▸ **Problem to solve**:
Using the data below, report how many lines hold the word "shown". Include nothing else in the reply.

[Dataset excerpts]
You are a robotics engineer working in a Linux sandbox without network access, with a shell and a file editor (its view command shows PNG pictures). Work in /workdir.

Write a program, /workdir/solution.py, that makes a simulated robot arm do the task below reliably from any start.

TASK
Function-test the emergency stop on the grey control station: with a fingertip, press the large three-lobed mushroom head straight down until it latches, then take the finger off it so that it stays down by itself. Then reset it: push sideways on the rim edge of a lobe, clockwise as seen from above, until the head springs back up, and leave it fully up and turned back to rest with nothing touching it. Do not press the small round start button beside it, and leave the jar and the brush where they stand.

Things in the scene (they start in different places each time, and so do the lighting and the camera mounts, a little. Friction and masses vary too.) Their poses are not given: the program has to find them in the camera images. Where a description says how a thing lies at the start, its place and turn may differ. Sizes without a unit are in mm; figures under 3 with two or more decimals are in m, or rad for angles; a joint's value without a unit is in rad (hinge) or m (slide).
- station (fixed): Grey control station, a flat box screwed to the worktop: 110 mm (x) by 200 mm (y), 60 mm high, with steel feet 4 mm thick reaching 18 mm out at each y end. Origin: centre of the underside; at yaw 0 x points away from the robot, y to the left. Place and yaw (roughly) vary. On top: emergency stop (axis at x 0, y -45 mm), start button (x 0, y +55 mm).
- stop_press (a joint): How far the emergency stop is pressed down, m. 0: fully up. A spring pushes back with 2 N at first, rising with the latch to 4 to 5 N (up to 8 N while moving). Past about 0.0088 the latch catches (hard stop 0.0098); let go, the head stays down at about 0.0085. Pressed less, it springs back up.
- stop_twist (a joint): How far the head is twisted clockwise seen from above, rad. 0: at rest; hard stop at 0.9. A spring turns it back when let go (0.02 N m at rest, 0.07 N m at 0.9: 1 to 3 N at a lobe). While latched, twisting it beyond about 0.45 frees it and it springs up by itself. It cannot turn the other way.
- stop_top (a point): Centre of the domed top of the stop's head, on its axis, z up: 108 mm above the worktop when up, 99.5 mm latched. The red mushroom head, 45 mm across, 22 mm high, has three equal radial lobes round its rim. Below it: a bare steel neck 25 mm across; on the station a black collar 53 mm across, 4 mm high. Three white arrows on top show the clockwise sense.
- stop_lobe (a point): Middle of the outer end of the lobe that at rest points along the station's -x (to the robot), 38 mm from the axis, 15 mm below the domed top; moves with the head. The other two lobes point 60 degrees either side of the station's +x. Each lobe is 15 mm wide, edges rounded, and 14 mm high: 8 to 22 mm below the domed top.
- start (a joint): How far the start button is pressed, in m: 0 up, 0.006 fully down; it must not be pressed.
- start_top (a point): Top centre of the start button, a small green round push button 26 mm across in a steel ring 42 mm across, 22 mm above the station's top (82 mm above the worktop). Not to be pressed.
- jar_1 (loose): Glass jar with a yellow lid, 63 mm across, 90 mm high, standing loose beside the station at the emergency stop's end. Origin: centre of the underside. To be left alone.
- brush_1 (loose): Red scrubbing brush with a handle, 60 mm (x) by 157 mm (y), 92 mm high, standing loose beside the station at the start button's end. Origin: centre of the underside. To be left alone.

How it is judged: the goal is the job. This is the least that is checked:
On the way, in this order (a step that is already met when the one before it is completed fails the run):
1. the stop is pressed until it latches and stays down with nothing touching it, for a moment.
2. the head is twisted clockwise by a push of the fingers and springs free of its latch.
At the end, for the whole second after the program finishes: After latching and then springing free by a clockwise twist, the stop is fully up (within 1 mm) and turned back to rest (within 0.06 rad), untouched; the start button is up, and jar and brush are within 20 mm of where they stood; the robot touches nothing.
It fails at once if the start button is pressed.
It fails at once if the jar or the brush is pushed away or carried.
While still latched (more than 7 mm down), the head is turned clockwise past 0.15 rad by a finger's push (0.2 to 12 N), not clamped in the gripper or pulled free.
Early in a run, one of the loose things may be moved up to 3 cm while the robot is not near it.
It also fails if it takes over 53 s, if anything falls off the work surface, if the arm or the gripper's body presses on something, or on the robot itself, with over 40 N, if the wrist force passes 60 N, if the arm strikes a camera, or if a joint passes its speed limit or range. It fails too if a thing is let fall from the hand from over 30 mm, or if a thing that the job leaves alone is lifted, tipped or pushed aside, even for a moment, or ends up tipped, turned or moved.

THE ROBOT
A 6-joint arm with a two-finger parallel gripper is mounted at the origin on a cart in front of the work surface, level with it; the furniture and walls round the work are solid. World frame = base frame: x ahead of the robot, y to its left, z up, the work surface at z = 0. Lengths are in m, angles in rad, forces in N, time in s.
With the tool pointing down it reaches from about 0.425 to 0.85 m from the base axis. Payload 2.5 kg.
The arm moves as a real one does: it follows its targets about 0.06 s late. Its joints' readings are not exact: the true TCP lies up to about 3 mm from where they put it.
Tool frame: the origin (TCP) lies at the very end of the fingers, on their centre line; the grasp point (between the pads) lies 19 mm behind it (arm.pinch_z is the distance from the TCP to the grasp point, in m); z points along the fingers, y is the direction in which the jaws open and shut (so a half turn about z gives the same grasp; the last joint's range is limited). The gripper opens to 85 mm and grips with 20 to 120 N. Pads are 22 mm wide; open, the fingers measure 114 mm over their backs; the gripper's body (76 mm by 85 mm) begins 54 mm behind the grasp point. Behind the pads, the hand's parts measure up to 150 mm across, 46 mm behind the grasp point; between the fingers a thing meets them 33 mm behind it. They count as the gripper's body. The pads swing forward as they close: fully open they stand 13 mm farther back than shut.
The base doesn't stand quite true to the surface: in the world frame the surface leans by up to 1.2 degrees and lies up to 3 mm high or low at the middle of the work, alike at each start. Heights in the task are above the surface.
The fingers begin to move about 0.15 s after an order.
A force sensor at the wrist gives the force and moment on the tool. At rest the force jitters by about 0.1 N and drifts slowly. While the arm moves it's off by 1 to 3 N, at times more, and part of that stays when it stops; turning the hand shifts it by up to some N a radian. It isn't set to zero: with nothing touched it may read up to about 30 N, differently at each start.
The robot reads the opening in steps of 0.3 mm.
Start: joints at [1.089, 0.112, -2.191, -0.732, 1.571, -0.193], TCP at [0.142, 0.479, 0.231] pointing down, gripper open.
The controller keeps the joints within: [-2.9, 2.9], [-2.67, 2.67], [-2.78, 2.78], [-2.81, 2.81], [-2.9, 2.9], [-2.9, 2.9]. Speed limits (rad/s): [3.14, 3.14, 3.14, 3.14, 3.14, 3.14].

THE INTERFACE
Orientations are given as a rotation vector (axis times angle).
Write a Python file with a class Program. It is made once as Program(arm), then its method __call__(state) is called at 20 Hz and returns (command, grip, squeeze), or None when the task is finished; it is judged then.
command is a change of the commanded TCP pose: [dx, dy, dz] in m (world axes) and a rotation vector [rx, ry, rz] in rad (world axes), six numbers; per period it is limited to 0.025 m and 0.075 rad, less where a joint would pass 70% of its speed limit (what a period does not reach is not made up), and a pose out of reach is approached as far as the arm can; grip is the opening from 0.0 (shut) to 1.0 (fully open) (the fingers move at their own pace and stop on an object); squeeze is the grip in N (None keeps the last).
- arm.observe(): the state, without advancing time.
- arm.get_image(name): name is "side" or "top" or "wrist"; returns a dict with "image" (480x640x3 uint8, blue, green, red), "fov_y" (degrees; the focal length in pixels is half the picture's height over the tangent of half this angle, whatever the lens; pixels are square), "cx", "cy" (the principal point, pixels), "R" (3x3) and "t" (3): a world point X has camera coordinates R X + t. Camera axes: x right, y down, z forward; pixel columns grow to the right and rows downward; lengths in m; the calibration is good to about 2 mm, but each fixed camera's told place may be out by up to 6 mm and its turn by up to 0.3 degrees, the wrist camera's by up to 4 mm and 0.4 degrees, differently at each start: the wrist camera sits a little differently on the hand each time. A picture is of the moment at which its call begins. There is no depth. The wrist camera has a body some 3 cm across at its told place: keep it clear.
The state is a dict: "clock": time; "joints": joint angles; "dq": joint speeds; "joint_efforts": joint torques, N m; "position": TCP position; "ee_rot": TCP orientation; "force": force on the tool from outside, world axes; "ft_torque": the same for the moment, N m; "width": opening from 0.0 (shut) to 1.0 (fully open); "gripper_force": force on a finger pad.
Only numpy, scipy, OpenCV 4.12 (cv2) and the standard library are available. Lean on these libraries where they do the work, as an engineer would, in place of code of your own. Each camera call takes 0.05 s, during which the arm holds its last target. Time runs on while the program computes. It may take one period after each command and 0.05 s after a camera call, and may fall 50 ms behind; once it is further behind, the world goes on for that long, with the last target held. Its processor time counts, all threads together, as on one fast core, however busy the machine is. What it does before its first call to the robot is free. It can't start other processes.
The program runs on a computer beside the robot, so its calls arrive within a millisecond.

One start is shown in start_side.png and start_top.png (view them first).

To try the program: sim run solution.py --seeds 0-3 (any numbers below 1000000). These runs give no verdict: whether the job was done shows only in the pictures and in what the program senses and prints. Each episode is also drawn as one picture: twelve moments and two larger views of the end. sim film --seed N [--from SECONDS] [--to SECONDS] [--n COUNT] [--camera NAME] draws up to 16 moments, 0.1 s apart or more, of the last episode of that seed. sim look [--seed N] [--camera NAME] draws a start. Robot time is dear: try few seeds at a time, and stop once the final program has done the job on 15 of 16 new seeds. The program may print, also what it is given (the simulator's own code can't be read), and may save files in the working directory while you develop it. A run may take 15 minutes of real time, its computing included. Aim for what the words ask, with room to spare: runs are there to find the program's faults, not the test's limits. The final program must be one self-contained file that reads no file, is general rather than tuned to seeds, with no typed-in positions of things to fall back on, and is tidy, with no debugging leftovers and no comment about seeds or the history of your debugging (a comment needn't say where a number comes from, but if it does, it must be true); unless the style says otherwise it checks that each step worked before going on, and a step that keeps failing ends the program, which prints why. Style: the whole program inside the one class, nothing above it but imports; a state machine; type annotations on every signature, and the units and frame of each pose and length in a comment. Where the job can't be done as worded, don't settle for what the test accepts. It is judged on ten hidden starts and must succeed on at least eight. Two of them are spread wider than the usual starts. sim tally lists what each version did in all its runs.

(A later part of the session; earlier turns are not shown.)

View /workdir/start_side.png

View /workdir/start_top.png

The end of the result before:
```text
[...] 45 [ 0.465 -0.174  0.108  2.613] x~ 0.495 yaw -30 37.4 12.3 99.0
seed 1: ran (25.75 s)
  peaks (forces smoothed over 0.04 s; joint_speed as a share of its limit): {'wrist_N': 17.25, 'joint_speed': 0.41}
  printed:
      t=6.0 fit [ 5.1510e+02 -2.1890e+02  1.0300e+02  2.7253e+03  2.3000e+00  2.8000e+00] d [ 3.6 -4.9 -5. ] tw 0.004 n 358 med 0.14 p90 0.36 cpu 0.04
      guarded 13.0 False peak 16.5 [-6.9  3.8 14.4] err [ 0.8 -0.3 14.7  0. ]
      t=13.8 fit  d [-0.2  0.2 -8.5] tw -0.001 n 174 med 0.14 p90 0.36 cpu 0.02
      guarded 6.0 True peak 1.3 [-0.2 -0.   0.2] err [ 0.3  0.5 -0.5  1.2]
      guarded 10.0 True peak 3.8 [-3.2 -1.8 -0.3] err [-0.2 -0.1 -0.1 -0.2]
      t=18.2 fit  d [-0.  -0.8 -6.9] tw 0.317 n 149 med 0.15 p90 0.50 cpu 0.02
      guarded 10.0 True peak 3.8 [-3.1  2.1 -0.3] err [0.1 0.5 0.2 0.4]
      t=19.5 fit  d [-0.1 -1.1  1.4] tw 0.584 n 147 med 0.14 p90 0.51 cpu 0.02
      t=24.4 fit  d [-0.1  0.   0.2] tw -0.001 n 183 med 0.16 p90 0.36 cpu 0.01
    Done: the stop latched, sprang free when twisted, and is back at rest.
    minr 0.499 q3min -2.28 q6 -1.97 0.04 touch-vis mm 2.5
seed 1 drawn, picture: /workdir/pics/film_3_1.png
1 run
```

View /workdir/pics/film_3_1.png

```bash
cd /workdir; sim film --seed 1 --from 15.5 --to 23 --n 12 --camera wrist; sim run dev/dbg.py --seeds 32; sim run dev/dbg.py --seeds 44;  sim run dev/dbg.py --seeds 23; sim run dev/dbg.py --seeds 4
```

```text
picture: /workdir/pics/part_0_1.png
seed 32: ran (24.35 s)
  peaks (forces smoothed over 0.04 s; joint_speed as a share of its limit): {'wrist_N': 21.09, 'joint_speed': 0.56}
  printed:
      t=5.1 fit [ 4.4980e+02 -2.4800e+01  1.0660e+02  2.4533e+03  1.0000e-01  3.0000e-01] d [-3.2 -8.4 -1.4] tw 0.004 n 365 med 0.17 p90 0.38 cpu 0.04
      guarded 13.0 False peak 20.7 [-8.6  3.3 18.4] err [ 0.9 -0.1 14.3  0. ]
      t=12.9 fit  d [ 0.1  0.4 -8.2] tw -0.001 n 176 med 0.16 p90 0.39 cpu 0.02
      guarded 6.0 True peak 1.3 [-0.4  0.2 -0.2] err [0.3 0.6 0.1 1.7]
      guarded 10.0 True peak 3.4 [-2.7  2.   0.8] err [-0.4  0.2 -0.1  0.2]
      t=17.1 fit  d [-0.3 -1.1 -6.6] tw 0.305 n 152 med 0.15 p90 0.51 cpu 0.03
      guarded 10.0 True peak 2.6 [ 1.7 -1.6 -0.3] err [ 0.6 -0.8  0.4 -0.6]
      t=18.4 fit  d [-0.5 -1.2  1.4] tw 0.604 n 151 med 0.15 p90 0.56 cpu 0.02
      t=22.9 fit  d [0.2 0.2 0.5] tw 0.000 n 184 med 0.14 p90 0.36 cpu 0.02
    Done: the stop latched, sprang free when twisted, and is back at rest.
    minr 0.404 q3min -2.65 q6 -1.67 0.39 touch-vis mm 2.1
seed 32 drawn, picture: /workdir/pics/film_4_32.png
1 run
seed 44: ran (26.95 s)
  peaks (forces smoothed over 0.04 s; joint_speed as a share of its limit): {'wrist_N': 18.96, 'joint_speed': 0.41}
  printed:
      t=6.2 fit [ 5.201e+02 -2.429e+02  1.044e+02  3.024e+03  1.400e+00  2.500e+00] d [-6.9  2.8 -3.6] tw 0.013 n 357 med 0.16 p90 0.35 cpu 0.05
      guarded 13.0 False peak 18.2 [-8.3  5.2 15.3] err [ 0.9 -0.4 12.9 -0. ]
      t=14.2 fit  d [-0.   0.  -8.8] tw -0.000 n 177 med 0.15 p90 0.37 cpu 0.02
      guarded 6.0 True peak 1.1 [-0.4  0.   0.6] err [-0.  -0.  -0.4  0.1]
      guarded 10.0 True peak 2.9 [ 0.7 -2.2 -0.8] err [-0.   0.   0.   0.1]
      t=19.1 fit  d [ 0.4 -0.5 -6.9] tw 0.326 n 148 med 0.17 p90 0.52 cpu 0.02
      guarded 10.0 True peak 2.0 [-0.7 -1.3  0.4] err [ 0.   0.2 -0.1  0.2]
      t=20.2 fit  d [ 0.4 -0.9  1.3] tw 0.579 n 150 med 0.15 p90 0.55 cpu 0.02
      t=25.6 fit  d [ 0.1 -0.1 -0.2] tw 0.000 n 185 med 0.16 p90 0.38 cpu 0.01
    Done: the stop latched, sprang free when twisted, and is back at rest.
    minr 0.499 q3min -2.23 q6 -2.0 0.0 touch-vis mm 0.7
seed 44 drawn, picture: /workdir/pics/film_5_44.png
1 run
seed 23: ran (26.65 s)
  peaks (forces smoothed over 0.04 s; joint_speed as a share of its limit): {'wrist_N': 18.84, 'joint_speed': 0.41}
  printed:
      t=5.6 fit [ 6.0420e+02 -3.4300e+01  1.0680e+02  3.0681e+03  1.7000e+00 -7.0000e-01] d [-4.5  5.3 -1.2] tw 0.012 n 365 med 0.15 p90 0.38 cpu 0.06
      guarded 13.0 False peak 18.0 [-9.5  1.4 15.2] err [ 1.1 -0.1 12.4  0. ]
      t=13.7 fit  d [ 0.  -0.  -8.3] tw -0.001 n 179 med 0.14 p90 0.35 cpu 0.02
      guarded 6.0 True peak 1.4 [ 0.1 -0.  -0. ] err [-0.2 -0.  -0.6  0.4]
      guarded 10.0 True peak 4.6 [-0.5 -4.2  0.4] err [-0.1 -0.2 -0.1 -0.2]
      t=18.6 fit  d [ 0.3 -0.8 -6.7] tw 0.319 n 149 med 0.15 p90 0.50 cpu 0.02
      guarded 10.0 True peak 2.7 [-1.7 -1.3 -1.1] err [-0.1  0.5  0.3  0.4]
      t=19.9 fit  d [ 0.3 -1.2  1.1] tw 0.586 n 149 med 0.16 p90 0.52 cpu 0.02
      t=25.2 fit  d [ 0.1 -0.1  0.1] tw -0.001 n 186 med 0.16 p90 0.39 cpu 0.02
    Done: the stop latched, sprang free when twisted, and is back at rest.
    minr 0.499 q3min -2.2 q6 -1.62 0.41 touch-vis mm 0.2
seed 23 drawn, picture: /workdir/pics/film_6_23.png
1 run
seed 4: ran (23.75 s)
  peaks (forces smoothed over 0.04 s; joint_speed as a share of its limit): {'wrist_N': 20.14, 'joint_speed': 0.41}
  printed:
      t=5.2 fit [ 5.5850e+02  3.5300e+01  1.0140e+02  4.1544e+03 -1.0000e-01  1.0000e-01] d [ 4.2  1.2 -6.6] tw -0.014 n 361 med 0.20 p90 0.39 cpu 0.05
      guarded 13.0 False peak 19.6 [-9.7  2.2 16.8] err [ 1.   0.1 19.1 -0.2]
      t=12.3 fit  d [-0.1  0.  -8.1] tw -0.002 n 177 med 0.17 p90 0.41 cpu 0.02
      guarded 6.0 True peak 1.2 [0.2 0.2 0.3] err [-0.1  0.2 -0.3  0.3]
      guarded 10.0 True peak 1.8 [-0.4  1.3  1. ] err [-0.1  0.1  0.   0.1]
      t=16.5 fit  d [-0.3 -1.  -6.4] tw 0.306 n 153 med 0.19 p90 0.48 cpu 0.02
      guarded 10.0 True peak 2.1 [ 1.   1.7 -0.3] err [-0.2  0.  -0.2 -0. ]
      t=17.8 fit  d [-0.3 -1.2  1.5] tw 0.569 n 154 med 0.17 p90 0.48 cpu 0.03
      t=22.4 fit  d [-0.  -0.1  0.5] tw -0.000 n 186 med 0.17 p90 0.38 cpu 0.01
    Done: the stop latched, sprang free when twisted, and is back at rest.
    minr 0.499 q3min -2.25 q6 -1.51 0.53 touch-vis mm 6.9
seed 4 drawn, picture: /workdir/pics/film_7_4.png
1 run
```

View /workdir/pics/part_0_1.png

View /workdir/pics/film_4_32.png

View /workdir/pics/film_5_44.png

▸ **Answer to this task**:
2